Il semble bien d’ailleurs, qu’en réponse aux lettres aimables de sa femme, il lui en adressait remplies de récriminations
qui paraissaient avoir peu à peu ennuyé puis fatigué la jeune femme ; « tu devrais bien, mon cher ami, te déshabituer
de te plaindre continuellement, tu me fais de la peine », et ailleurs : « tu sais que je ne cherche pas à te déplaire et tu
peux être assuré, que je serais désolée de te donner raison de crier sur moi ; mais, si tu m’aimes bien, tu ne me
chagrinerais pas et tu ne me donnerais pas lieu de croire que tu te plais à me tourmenter ». Les lettres de M. de
Briqueville n’ayant pas été conservées, il est assez difficile de se rendre compte des griefs qu’il reprochait à sa femme
mais on sent grandir peu à peu le désaccord.
Dès 1784, François-Marie est au point de vue pécuniaire, réduit aux expédients. Il se trouve dans l’impossibilité de
rembourser les dettes qu’il a contractées et qu’avait cautionnées son oncle Bon-Chrétien. En 1786, il suppliera sa femme
de lui trouver cinquante louis pour payer une acquisition de chevaux légers. « j’ai peur, lui écrit-elle, que l’ordre de payer
les chevaux légers n’arrive bientôt. Ton père n’a pas assez d’argent et je n’en pourrai jamais trouver assez à emprunter.
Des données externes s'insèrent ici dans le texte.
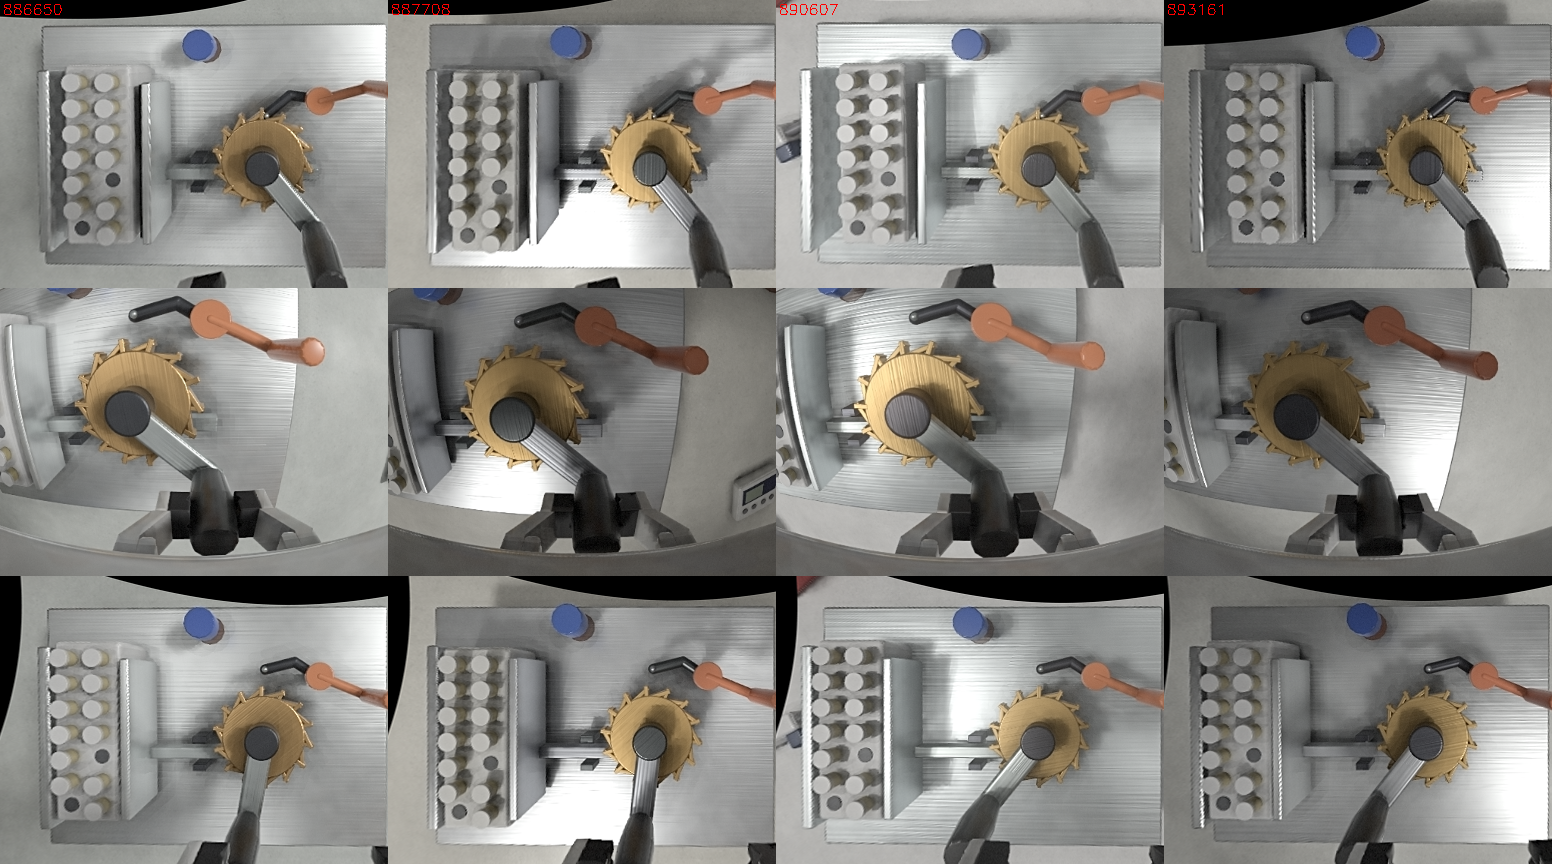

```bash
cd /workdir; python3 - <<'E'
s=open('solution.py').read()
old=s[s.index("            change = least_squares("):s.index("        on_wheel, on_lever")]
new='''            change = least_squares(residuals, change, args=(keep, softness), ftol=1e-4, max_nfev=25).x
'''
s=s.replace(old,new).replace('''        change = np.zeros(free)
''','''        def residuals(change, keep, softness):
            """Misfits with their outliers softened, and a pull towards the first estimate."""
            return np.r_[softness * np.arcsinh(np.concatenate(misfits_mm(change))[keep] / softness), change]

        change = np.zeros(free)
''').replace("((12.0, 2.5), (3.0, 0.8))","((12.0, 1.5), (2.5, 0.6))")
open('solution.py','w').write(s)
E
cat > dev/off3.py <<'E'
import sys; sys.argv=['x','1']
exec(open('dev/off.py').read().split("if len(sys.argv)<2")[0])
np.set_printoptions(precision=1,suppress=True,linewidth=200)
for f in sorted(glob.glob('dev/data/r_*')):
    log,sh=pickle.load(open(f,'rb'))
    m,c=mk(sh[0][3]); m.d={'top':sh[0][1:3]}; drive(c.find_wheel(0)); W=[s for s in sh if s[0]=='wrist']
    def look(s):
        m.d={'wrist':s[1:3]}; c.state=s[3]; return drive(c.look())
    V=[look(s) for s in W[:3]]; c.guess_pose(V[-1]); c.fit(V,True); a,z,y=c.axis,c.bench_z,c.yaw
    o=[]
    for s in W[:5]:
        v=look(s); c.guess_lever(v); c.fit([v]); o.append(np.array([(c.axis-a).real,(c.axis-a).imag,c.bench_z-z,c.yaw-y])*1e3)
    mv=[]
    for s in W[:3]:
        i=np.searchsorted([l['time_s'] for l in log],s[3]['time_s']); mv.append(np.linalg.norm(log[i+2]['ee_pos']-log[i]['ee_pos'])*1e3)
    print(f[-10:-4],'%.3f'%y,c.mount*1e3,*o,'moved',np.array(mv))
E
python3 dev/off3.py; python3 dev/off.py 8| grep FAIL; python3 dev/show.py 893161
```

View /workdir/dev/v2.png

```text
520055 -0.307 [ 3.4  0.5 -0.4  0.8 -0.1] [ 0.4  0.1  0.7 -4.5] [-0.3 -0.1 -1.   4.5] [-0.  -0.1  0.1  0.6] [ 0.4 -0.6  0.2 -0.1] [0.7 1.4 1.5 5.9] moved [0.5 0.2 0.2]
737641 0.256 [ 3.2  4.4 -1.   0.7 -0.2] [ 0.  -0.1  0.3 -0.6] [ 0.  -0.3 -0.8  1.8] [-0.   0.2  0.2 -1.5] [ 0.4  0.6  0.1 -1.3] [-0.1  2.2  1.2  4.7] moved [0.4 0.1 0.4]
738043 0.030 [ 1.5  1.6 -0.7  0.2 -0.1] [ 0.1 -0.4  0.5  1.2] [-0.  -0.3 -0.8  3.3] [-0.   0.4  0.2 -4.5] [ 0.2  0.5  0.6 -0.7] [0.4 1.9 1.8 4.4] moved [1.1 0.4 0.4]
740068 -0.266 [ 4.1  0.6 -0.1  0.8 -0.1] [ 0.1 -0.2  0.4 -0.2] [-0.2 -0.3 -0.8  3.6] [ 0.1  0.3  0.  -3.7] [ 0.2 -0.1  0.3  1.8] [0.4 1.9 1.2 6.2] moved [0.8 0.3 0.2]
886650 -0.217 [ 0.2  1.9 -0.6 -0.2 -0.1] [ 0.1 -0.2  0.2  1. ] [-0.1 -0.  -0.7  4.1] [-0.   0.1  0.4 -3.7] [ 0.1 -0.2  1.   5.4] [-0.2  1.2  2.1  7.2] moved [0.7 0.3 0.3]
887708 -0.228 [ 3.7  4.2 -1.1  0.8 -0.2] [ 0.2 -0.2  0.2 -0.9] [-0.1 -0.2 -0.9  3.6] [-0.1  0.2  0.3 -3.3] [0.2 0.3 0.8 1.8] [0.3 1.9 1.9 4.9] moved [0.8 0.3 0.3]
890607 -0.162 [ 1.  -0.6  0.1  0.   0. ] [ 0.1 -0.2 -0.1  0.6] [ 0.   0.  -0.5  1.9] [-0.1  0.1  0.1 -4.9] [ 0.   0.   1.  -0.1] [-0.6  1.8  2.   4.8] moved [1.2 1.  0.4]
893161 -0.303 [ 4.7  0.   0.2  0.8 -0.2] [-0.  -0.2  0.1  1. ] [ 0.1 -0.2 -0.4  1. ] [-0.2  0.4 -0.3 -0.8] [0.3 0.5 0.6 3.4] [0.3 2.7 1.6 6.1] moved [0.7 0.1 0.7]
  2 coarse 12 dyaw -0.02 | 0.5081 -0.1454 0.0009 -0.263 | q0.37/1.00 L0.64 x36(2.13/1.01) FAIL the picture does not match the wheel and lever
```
C’est bien dommage que tu n’ais pas aidé à les fournir. Je serai inquiète jusqu’à temps que je puisse être sûre de ces
cinquante louis. Quel chagrin pour moi si on te punissait faute de payer. Je voudrais avoir quelque chose à vendre, je
t’enverrais l’argent, je tremble pour toi ».
Ce fut sans doute pour lui venir en aide qu’elle vendit sa jument de selle à Bon Liot moyennant cent livres.
De son côté Briqueville faisait de son mieux. Il parait d’ailleurs avoir trouvé près des officiers de son régiment une aide
secourable.
C’est ainsi que l’un deux, Grenier d’Ernemont, apprenant qu’une traite était lancée contre son camarade, en son absence,
s’empresse d’emprunter 555 livres et la paie pour empêcher qu’elle soit protestée.
C’est Monsieur de Nouzeau, qui, sans même en demander reçu lui avance 2.400 livres.